На этом девушка закрыла глаза и ушла в бессознательное.
— Достань укусницу, приведи снова её в чувство, — потребовал Донсон Брауниг.
— Нет, это может убить госпожу, — категорически заявил Грэг Тилли. — Наберись терпения и обожди пару дней.
Отец Брауниг поджал губы, но ничего не сказал.
Не сговариваясь мы расселись по разным углам. Брауниг — опять на стул рядом с кроватью Селесты, Тилли на сундук возле двери, а я — на ящик под стрельчатым окном. Каждый погрузился в свои собственные мысли.
Итак, что мы имеем:
1) монстр напал на Селесту;
2) она сопротивлялась;
3) монстр укусил её в шею и выпил крови;
4) это случилось ночью;
5) служанка, закричала, увидев хозяйку без сознания и едва живую. Лежащую на кровати? Или она сама перетащила её на кровать.
— А кто перенёс Селесту на кровать? — озвучила я свой вопрос.
— Её так обнаружила горничная, — задумчиво ответил Донсон Брауниг.
Ладно, возвращаемся к исходным данным.
6) горничная прибежала на шум падающих доспехов.
Они очень тяжёлые, чтобы их завалить нужно навалиться всем телом. Селеста успела сказать, что пыталась вырваться. Но следов борьбы нет. Я поозиралась по сторонам. Три фарфоровые вазы по углам сдвинуты не были. Я встала прошла к одной из них и качнула: лёгкая, толкни её — упадёт и разобьётся. А они целёхоньки. Нестыковка. Отец Брауниг, внимательно следящий за моими действиями слегка кивнул.
А где была борзая, которая не отходила от Селесты?
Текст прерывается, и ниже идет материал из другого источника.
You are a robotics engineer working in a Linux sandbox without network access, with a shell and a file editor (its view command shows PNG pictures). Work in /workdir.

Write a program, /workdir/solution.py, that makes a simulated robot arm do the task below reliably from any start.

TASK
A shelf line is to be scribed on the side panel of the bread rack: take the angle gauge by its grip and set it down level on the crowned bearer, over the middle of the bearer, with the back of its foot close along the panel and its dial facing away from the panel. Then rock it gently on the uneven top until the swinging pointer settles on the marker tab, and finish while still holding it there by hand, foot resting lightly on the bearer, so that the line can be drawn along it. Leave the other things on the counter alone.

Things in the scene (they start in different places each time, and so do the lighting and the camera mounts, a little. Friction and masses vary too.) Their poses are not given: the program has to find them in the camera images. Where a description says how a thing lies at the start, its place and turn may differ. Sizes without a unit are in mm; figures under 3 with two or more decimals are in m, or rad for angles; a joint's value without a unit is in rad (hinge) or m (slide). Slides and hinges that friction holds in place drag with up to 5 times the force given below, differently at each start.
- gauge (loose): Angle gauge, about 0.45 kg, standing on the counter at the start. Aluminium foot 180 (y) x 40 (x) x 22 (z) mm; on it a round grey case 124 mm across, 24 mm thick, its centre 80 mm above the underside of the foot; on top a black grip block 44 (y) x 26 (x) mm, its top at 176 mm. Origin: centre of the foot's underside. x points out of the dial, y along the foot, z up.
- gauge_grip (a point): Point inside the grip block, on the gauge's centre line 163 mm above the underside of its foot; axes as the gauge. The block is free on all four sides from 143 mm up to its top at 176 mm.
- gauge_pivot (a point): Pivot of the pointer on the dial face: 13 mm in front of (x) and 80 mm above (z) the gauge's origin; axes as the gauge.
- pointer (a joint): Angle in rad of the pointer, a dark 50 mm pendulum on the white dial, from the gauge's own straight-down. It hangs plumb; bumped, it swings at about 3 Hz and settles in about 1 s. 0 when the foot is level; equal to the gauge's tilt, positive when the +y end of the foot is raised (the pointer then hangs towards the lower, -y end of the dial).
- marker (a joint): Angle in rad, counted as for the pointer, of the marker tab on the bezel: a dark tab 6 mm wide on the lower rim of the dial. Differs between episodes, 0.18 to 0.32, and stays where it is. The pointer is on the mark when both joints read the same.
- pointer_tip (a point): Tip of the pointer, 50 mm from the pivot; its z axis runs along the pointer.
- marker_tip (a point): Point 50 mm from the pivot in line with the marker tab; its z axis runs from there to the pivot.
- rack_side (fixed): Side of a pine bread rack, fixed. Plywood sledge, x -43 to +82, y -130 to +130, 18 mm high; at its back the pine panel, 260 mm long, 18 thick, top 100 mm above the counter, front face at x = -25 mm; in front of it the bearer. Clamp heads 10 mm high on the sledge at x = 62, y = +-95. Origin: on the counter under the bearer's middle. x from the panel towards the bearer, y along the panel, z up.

— А собака, которая всё время была в комнате, где она? — Я подняла глаза на Баунинга.
— Её увели на псарню этим утром, после того как обнаружили Селесту без сознания, — отозвался тот.
— А она была… в порядке? Не было там, укусов, порезов? — Заинтересовалась я ещё больше.
— Ты волнуешься о собаке? — Недоумённо воззрился на меня Грэг Тилли.
— Собака была в порядке. Только скулила возле хозяйки, — не обращая внимание на замечание здравника ответил священник.
То есть во время нападения монстра собака не отреагировала. Ещё нестыковка. Итак, что мы имеем:
1. В комнате нет борьбы, но рядом с комнатой доспехи с шумом упали и это было к утру, а монстр не переносит солнечного света.
2. Селеста лежала на кровати, хотя никто её туда не переносил, а сама она дойти бы не смогла. Или всё же переносил?
3. Собака всё время находилась в опочивальне, но на монстра не отреагировала.
Создаётся впечатление, что Селесту кто-то бережно перенёс на кровать, тот, кого борзая признаёт своим. А доспех завалился будто нарочно, чтобы привлечь внимание. Вернее, кто-то его завалил, чтобы привлечь внимание.
Значит напали на Селесту не в её опочивальне. А потом, тот, кто не хотел афишировать это перенёс её в комнату.
— Если удастся найти кровь чудовища, я мог бы сделать компас, по которому можно отыскать вурдалака, — задумчиво проговорил Донсон Брауниг. — думаю будет полезно побеседовать с молодым Эгбертом.
— Лучше мне поговорить с ним, — вызвалась я.
— Зачем? — Не понял Грэг Тилли.
— Ну, — замялась я и моё лицо немного зарделось, — у нас с ним завязались неплохие дружеские отношения…
— А зачем с ним вообще говорить? — Снова спросил здравник переводя взгляд то на меня, то на друга, как ученик, который единственный не понял решение задачи из всего класса.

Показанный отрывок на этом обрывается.